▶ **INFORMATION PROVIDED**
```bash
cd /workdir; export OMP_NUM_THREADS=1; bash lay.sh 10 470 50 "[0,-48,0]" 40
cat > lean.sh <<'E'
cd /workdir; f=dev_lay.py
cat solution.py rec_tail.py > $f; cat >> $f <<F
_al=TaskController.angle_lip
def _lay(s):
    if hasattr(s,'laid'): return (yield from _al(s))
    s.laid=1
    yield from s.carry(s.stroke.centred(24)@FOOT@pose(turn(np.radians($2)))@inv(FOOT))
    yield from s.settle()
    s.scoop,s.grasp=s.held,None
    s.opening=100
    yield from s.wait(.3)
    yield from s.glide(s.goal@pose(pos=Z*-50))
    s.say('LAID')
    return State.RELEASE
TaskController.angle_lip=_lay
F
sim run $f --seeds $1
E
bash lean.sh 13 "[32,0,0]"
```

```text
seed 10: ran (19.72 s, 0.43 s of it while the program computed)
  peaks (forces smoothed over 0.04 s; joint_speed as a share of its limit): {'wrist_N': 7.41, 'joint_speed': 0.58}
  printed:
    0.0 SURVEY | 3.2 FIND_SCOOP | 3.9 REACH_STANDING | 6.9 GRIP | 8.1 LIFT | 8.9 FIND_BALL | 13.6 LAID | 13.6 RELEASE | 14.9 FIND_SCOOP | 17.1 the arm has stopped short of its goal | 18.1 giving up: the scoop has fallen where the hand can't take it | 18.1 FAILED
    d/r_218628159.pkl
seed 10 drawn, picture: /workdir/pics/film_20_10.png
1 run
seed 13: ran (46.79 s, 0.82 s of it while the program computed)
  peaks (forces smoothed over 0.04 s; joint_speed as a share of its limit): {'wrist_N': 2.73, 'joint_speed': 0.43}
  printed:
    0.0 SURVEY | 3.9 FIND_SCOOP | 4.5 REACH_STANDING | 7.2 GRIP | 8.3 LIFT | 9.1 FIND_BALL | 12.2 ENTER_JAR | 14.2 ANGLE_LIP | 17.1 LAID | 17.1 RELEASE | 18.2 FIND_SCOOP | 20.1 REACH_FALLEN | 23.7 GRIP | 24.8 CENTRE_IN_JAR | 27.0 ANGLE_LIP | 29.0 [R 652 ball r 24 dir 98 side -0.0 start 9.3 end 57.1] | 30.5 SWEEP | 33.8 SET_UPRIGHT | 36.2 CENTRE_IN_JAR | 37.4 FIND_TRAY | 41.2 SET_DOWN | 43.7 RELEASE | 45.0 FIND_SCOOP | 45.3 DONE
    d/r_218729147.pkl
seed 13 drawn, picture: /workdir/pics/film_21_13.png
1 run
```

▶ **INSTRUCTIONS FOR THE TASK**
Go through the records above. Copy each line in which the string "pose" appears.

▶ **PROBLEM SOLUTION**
    yield from s.carry(s.stroke.centred(24)@FOOT@pose(turn(np.radians($2)))@inv(FOOT))
    yield from s.glide(s.goal@pose(pos=Z*-50))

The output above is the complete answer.